Chlorophyll a is good for flowering, chlorophyll b for vegetative growth (oversimplified). The 700-780 nanometer range improves stem growth and flowering, but is not absorbed as much as the 660-680 nanometer range. The 700+ nanometer lamps tend to generate a ton of heat, and almost always burn out if they are covered by a plastic splash guard. 660 nanometer bulbs are the major flower/fruit producers. 630 nanometer red will trigger flowering, but is mainly associated with stem/petiole growth-improves woodiness?.

A common mistake people make is mounting them too close to their plants. 3W bulbs are best 40-50 inches above the plants if they have an appropriate lens (60, 90, and 120 degree are most common, but many suppliers call the 120 degree lenses 60 degree. Primary 460/660 nanometer lamps should never be the 120 degree lens type. You reserve those for the lesser used spectrums that are still needed. For a 90 degree lens, the coverage area is twice the distance from the bulb, but is most intense directly beneath. Most of the ‘affordable’ LEDs are cobbled together with the cheapest stuff they could get their hands on, so I would not have a ton of faith in them. The claims about the long life of LEDs is mostly BS, because the cheap/noisy driver/fans will crap out on you long before the bulbs. Then you will be left with an expensive paperweight until you can source new components. Another thing to look out for are idiot salesman who think Watts are a unit of light. They pack 30x 3W lamps and 3 cooling fans into a “90W” system, and power it all with a 60W driver. This is called “getting ripped off”.

You should cover the walls of your growroom and tops of pots with Panda Film or reflective mylar to reflect light. Gloss white paints helps too, if it is laying around. In a perfect world, bulbs would not be packed together like most systems, but spread equidistant to each other, over the grow area to minimize shadows. This is why I think the long bars are a slightly better design.

There are a lot of things to consider, and I did not do a good job putting this together. I am getting tire of composing this, so I will elaborate/edit as needed. If you need a shorter answer, “you get what you pay for”, and “do your homework” will have to suffice.

This has some good info on wavelengths.

I have:

2 - blurple type lights, One is a Phlizon 1200 and The other one is a Sunraise 1000, both cover a 3x3 sqft area at 24" above the canopy

1 - double T8 fixture using ‘2’ 4000k GE led tubes, forget the Lumens atm, which I use in a 18"x48" space, roughly 12" above the canopy.
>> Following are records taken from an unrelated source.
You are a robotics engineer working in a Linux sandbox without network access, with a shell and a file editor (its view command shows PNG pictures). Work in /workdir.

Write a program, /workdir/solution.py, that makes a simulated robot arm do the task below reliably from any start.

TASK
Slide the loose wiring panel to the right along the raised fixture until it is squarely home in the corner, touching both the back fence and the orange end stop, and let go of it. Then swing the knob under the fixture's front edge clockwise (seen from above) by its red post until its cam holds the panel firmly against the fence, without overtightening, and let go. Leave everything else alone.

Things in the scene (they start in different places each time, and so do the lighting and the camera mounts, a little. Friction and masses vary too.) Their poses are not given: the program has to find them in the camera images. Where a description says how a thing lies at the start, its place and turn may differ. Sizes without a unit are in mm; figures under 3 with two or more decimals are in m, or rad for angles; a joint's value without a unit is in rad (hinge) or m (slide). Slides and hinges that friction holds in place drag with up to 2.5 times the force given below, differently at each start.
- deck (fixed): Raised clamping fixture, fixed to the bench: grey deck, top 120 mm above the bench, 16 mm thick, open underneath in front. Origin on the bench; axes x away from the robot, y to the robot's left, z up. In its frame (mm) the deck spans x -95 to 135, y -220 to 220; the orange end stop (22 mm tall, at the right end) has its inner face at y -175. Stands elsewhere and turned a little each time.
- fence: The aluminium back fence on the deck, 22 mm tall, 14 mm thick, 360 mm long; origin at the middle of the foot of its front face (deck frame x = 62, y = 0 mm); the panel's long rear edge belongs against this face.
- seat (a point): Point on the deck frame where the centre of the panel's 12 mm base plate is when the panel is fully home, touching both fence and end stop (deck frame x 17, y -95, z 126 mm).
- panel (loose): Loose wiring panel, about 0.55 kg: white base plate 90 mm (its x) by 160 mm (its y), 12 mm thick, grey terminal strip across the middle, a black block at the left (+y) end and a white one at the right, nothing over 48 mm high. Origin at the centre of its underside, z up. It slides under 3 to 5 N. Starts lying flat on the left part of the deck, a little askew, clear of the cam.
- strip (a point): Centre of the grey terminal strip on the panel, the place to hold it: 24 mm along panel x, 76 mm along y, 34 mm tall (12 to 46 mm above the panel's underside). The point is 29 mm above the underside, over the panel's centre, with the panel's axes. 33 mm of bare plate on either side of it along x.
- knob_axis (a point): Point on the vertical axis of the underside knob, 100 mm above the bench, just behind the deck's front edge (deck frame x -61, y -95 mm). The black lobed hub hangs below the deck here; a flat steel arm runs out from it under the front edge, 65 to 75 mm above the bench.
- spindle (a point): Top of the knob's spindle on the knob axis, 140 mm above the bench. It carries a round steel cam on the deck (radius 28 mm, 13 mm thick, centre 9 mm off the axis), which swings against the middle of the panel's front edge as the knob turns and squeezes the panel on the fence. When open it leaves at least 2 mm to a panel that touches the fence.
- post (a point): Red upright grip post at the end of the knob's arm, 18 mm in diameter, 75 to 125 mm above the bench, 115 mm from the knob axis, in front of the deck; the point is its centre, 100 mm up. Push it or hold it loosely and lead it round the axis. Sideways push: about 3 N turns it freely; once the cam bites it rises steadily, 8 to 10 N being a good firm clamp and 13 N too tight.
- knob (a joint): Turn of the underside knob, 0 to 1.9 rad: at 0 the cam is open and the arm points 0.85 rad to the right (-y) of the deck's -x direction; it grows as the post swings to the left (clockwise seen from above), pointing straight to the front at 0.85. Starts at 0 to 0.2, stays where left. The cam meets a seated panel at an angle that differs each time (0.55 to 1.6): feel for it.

I also have a single 30w LED Hyperikon outdoor floodlight that I ended up using last year in a pinch. This was used in various ways to help get some bareroot strawberries going. It covered a nice 18"x18" or so space at about 12"-18" above the canopy.

All of my veggie starts did very well in each of the settings. All areas above had Panda Film walls and a Panda film make shift top.

All of my plants, including the strawberries were flowing before I put them in the cold.frame except the the watermelons, which were quite big despite no flowers.

None were leggy, or seemingly unhappy.

Just looked up one of them. I don’t know if this is the one you have, but it is the one you want for flowering. The only thing I don’t like is that they combine the 630 and 660 nanometer lamps together in the specs. 660 nanometer lamps are significantly more expensive and do not have the same effect as 630. Other than that small technical issue, it seems like a good system. I would also prefer 60 degree lenses on the 660 and 470 nanometer lamps to raise it up above their 18 inch recommendation. I honestly can’t explain why, but more acute lenses at a greater height have given me better results.
Good for the price.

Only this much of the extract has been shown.